Australia has long been known for the quality of its education system, so it’s not a big jump, to assume with the local talent and infrastructure, that the nation would also be good at building education technology solutions.
Pre-COVID theedtech sector was growing. In just two years the local sector almost doubled in size and Australian investment has markedly increased.
While Australia’s edtech market might be lagging in some areas: a strong outlook exists for its continued boom post COVID-19, coupled with a strong potential for increasing investment.
A booming market
Globally, there’s strong investment in edech. Venture capital investments totalled more than $10 billion in 2020, up from $500 million in 2010.
Some estimate that an additional $87 billion will be backed in investment over the next decade, while predictions are that the entire market will be worth $130 billion by 2025.
Jerry Stesel, partner at Australian VC firm, Our Innovation Fund (OIF) said that they’re starting to see the dynamic play out locally with several Australian companies launching globally amid explosive growth.

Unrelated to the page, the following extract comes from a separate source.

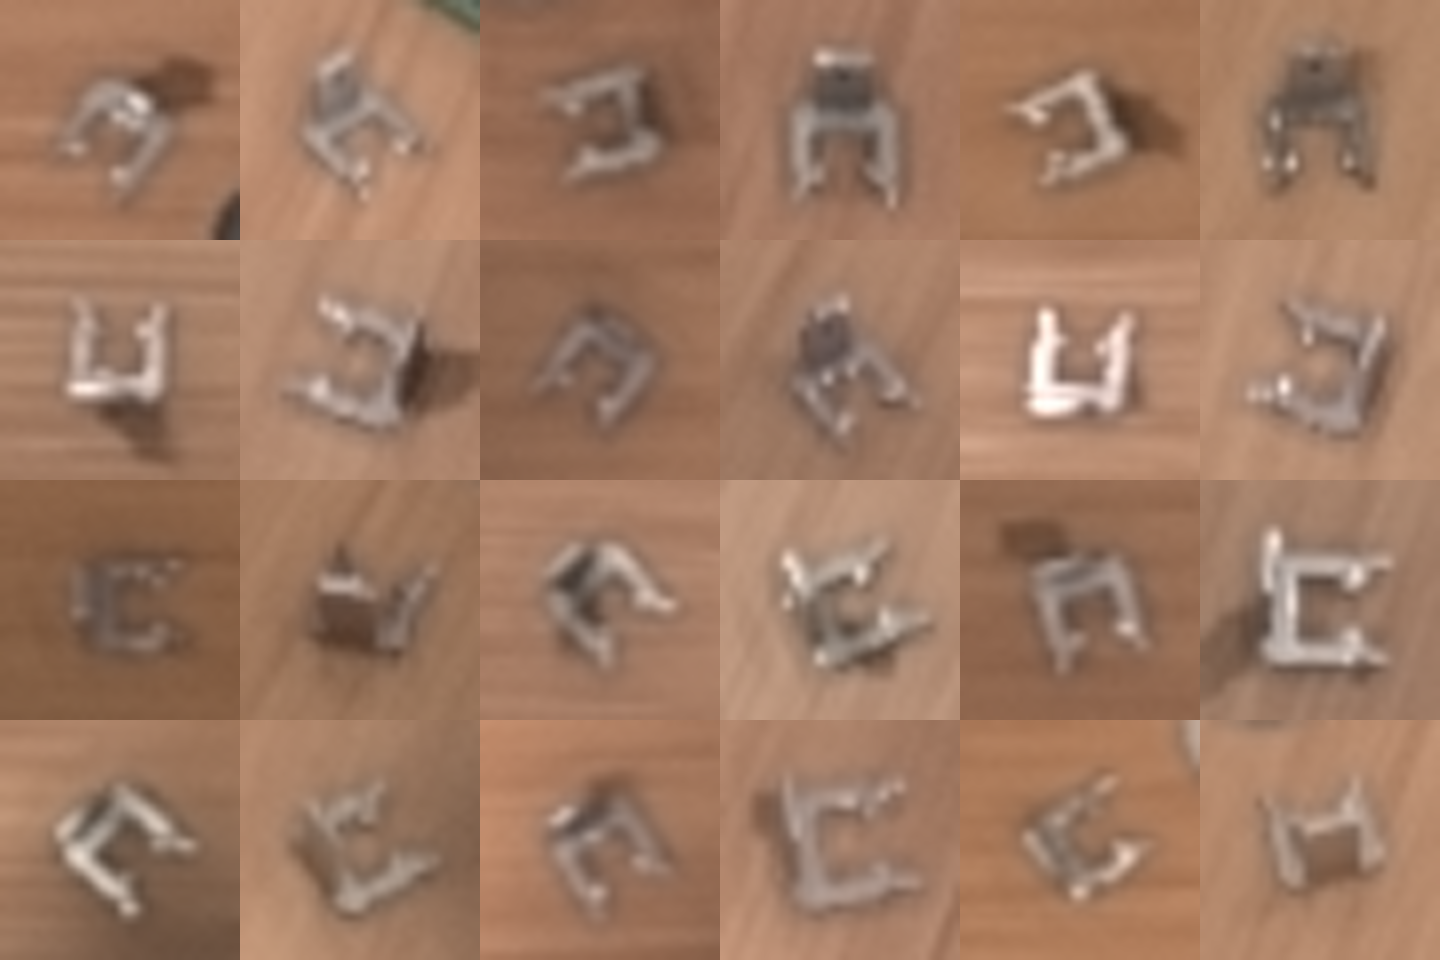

“OIF-backed SaaS-based college student recruitment platform, Adventus.io, recently closed its $22.7 million Series A led by OIF,” he said.
“Go1, a corporate content and training marketplace, is another great example. We backed them in our first fund and they’ve gone on to raise over $100 million from Microsoft, Salesforce and early Amazon investor Madrona Venture Group.”

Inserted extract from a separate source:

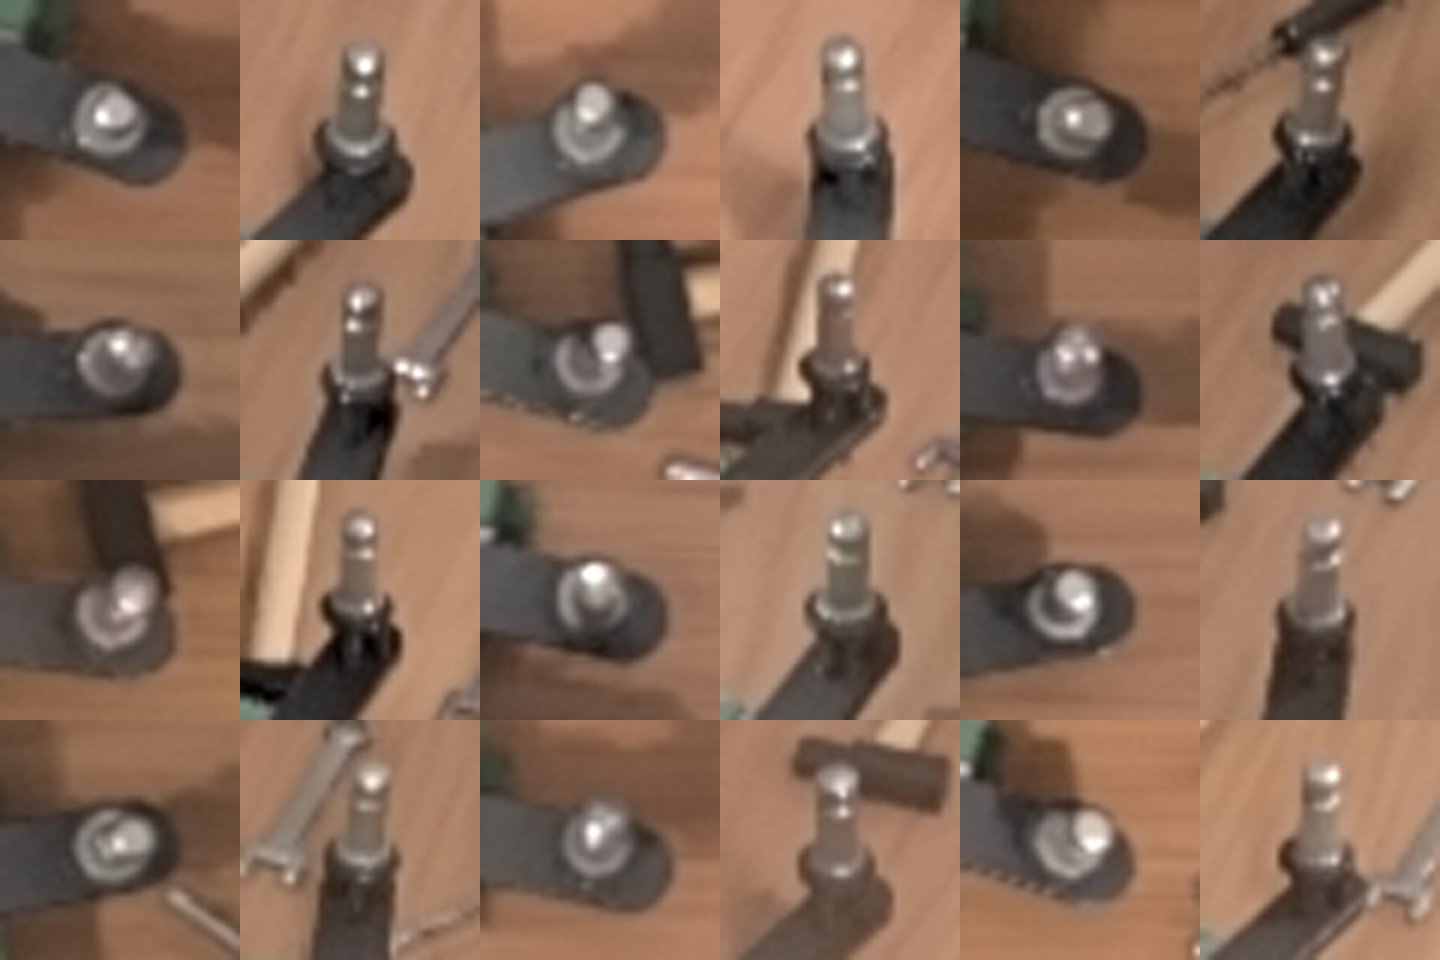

Melbourne-based Compass Education also saw a 65% increase in international revenue after a successful entry into the UK market.
“Australia’s education sector is world-class and open to leveraging technology to better serve students, teachers, administrators and parents. Compass is seeing significant growth both locally and internationally with more than 1800 schools using the school management platform,” Compass co-founder and CEO John de la Motte said.
However, Australian edtech companies still have a long way to run. There is much opportunity to be seized in the global education space.
For context, a market census found, China makes up 53% of the global edtech market, the United States 33%, while other countries, which includes Australia, come in at a mere 5%.
What’s accelerating the boom?
Regardless of its relative global size, pre-COVID the edtech sector was already growing and it’s now the second largest startup industry in the country, just behind fintech. It’s also fair to say that the sector is maturing, evidenced by an increase in scale-up firms versus startups.
COVID-19 has only accelerated the growing market. The pandemic sparked an online learning boom while fastening innovation in the sector. Currently, the Australian edtech market has about 600 companies, 13,000 employees, and a revenue of $2.2 billion.
Other drivers behind the booming landscape include an increase in competition between institutions, student demand for ease of access, and an increased expectation for digitisation of services. I
Some argue that the traditional education model is reaching a crossroads whereby it needs to innovate, or get left behind.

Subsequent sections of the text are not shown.